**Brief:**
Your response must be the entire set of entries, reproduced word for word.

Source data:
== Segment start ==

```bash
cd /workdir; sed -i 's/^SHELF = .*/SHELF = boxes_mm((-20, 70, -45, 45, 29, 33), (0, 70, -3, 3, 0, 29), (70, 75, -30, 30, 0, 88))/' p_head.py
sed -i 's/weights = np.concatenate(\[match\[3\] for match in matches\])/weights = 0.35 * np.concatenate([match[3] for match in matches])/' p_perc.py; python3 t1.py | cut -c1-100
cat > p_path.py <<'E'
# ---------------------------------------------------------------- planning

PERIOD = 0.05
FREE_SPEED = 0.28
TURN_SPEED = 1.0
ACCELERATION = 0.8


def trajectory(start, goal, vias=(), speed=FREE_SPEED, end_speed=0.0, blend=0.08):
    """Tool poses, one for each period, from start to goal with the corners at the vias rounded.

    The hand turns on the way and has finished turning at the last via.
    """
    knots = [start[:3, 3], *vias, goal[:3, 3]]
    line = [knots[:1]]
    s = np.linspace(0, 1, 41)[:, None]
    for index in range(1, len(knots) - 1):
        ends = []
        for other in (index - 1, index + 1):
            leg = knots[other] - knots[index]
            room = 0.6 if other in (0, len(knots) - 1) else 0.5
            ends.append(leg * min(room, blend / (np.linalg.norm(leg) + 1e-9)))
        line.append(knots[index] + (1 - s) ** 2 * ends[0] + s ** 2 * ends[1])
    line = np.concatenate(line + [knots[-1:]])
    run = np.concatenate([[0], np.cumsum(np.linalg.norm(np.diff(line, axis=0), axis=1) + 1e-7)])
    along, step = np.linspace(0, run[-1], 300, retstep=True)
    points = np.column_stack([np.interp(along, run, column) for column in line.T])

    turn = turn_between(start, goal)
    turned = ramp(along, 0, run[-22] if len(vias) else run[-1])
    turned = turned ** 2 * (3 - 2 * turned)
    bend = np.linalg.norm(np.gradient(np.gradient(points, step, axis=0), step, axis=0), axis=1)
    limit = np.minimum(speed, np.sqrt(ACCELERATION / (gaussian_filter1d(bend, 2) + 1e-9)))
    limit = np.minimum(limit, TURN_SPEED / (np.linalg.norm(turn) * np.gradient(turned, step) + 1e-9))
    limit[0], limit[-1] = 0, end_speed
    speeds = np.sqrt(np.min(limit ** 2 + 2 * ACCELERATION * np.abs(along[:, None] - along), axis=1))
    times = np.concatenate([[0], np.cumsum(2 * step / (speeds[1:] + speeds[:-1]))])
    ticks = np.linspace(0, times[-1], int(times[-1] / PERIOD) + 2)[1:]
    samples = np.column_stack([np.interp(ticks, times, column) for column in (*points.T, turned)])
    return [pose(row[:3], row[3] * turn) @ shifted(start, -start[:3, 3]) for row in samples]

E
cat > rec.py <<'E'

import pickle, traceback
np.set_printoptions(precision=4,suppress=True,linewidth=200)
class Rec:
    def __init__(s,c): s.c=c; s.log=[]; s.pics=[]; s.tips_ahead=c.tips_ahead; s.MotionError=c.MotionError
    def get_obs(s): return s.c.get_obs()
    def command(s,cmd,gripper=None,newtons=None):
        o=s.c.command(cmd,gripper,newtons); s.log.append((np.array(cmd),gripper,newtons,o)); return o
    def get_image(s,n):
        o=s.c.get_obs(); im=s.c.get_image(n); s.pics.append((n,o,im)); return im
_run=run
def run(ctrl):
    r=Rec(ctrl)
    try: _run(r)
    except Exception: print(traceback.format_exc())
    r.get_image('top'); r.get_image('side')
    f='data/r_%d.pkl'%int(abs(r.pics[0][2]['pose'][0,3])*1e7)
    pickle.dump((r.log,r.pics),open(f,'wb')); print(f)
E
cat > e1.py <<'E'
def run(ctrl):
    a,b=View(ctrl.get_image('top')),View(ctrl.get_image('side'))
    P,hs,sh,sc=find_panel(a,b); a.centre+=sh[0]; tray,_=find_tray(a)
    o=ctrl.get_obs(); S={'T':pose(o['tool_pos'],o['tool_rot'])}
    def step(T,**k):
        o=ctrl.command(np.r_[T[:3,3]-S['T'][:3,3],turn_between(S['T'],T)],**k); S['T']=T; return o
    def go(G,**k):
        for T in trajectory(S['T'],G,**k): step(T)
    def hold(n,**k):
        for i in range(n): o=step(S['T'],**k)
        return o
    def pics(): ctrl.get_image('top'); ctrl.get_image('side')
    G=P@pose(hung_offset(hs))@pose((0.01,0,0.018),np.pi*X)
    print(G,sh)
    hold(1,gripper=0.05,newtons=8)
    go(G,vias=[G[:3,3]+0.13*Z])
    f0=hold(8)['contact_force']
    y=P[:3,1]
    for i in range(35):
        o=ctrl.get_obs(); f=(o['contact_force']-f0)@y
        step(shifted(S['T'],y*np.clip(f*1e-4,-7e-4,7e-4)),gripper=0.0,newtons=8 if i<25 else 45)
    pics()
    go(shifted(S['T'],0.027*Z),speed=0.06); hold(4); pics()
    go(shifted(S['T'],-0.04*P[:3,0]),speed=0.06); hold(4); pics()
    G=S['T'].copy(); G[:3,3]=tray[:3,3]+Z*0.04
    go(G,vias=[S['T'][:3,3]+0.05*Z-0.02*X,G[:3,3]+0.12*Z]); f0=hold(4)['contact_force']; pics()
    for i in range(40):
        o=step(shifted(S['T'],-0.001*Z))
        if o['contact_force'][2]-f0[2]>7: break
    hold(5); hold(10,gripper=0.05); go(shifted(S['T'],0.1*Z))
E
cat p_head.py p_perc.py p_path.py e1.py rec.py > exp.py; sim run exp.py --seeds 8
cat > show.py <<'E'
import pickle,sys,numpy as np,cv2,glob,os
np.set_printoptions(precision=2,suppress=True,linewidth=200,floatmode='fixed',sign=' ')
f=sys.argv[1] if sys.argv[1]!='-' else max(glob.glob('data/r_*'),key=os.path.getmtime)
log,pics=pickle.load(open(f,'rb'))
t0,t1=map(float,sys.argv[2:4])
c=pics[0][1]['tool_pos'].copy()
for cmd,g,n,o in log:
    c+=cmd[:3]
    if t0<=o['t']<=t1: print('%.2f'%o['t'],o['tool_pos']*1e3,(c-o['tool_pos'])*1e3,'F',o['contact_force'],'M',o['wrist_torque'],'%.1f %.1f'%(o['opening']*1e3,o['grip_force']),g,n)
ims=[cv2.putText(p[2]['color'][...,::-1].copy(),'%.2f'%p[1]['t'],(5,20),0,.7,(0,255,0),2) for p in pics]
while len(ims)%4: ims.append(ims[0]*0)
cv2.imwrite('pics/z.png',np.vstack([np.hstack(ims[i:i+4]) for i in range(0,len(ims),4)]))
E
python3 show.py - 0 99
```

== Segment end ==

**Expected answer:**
```bash
cd /workdir; sed -i 's/^SHELF = .*/SHELF = boxes_mm((-20, 70, -45, 45, 29, 33), (0, 70, -3, 3, 0, 29), (70, 75, -30, 30, 0, 88))/' p_head.py
sed -i 's/weights = np.concatenate(\[match\[3\] for match in matches\])/weights = 0.35 * np.concatenate([match[3] for match in matches])/' p_perc.py; python3 t1.py | cut -c1-100
cat > p_path.py <<'E'
# ---------------------------------------------------------------- planning

PERIOD = 0.05
FREE_SPEED = 0.28
TURN_SPEED = 1.0
ACCELERATION = 0.8


def trajectory(start, goal, vias=(), speed=FREE_SPEED, end_speed=0.0, blend=0.08):
    """Tool poses, one for each period, from start to goal with the corners at the vias rounded.

    The hand turns on the way and has finished turning at the last via.
    """
    knots = [start[:3, 3], *vias, goal[:3, 3]]
    line = [knots[:1]]
    s = np.linspace(0, 1, 41)[:, None]
    for index in range(1, len(knots) - 1):
        ends = []
        for other in (index - 1, index + 1):
            leg = knots[other] - knots[index]
            room = 0.6 if other in (0, len(knots) - 1) else 0.5
            ends.append(leg * min(room, blend / (np.linalg.norm(leg) + 1e-9)))
        line.append(knots[index] + (1 - s) ** 2 * ends[0] + s ** 2 * ends[1])
    line = np.concatenate(line + [knots[-1:]])
    run = np.concatenate([[0], np.cumsum(np.linalg.norm(np.diff(line, axis=0), axis=1) + 1e-7)])
    along, step = np.linspace(0, run[-1], 300, retstep=True)
    points = np.column_stack([np.interp(along, run, column) for column in line.T])

    turn = turn_between(start, goal)
    turned = ramp(along, 0, run[-22] if len(vias) else run[-1])
    turned = turned ** 2 * (3 - 2 * turned)
    bend = np.linalg.norm(np.gradient(np.gradient(points, step, axis=0), step, axis=0), axis=1)
    limit = np.minimum(speed, np.sqrt(ACCELERATION / (gaussian_filter1d(bend, 2) + 1e-9)))
    limit = np.minimum(limit, TURN_SPEED / (np.linalg.norm(turn) * np.gradient(turned, step) + 1e-9))
    limit[0], limit[-1] = 0, end_speed
    speeds = np.sqrt(np.min(limit ** 2 + 2 * ACCELERATION * np.abs(along[:, None] - along), axis=1))
    times = np.concatenate([[0], np.cumsum(2 * step / (speeds[1:] + speeds[:-1]))])
    ticks = np.linspace(0, times[-1], int(times[-1] / PERIOD) + 2)[1:]
    samples = np.column_stack([np.interp(ticks, times, column) for column in (*points.T, turned)])
    return [pose(row[:3], row[3] * turn) @ shifted(start, -start[:3, 3]) for row in samples]

E
cat > rec.py <<'E'

import pickle, traceback
np.set_printoptions(precision=4,suppress=True,linewidth=200)
class Rec:
    def __init__(s,c): s.c=c; s.log=[]; s.pics=[]; s.tips_ahead=c.tips_ahead; s.MotionError=c.MotionError
    def get_obs(s): return s.c.get_obs()
    def command(s,cmd,gripper=None,newtons=None):
        o=s.c.command(cmd,gripper,newtons); s.log.append((np.array(cmd),gripper,newtons,o)); return o
    def get_image(s,n):
        o=s.c.get_obs(); im=s.c.get_image(n); s.pics.append((n,o,im)); return im
_run=run
def run(ctrl):
    r=Rec(ctrl)
    try: _run(r)
    except Exception: print(traceback.format_exc())
    r.get_image('top'); r.get_image('side')
    f='data/r_%d.pkl'%int(abs(r.pics[0][2]['pose'][0,3])*1e7)
    pickle.dump((r.log,r.pics),open(f,'wb')); print(f)
E
cat > e1.py <<'E'
def run(ctrl):
    a,b=View(ctrl.get_image('top')),View(ctrl.get_image('side'))
    P,hs,sh,sc=find_panel(a,b); a.centre+=sh[0]; tray,_=find_tray(a)
    o=ctrl.get_obs(); S={'T':pose(o['tool_pos'],o['tool_rot'])}
    def step(T,**k):
        o=ctrl.command(np.r_[T[:3,3]-S['T'][:3,3],turn_between(S['T'],T)],**k); S['T']=T; return o
    def go(G,**k):
        for T in trajectory(S['T'],G,**k): step(T)
    def hold(n,**k):
        for i in range(n): o=step(S['T'],**k)
        return o
    def pics(): ctrl.get_image('top'); ctrl.get_image('side')
    G=P@pose(hung_offset(hs))@pose((0.01,0,0.018),np.pi*X)
    print(G,sh)
    hold(1,gripper=0.05,newtons=8)
    go(G,vias=[G[:3,3]+0.13*Z])
    f0=hold(8)['contact_force']
    y=P[:3,1]
    for i in range(35):
        o=ctrl.get_obs(); f=(o['contact_force']-f0)@y
        step(shifted(S['T'],y*np.clip(f*1e-4,-7e-4,7e-4)),gripper=0.0,newtons=8 if i<25 else 45)
    pics()
    go(shifted(S['T'],0.027*Z),speed=0.06); hold(4); pics()
    go(shifted(S['T'],-0.04*P[:3,0]),speed=0.06); hold(4); pics()
    G=S['T'].copy(); G[:3,3]=tray[:3,3]+Z*0.04
    go(G,vias=[S['T'][:3,3]+0.05*Z-0.02*X,G[:3,3]+0.12*Z]); f0=hold(4)['contact_force']; pics()
    for i in range(40):
        o=step(shifted(S['T'],-0.001*Z))
        if o['contact_force'][2]-f0[2]>7: break
    hold(5); hold(10,gripper=0.05); go(shifted(S['T'],0.1*Z))
E
cat p_head.py p_perc.py p_path.py e1.py rec.py > exp.py; sim run exp.py --seeds 8
cat > show.py <<'E'
import pickle,sys,numpy as np,cv2,glob,os
np.set_printoptions(precision=2,suppress=True,linewidth=200,floatmode='fixed',sign=' ')
f=sys.argv[1] if sys.argv[1]!='-' else max(glob.glob('data/r_*'),key=os.path.getmtime)
log,pics=pickle.load(open(f,'rb'))
t0,t1=map(float,sys.argv[2:4])
c=pics[0][1]['tool_pos'].copy()
for cmd,g,n,o in log:
    c+=cmd[:3]
    if t0<=o['t']<=t1: print('%.2f'%o['t'],o['tool_pos']*1e3,(c-o['tool_pos'])*1e3,'F',o['contact_force'],'M',o['wrist_torque'],'%.1f %.1f'%(o['opening']*1e3,o['grip_force']),g,n)
ims=[cv2.putText(p[2]['color'][...,::-1].copy(),'%.2f'%p[1]['t'],(5,20),0,.7,(0,255,0),2) for p in pics]
while len(ims)%4: ims.append(ims[0]*0)
cv2.imwrite('pics/z.png',np.vstack([np.hstack(ims[i:i+4]) for i in range(0,len(ims),4)]))
E
python3 show.py - 0 99
```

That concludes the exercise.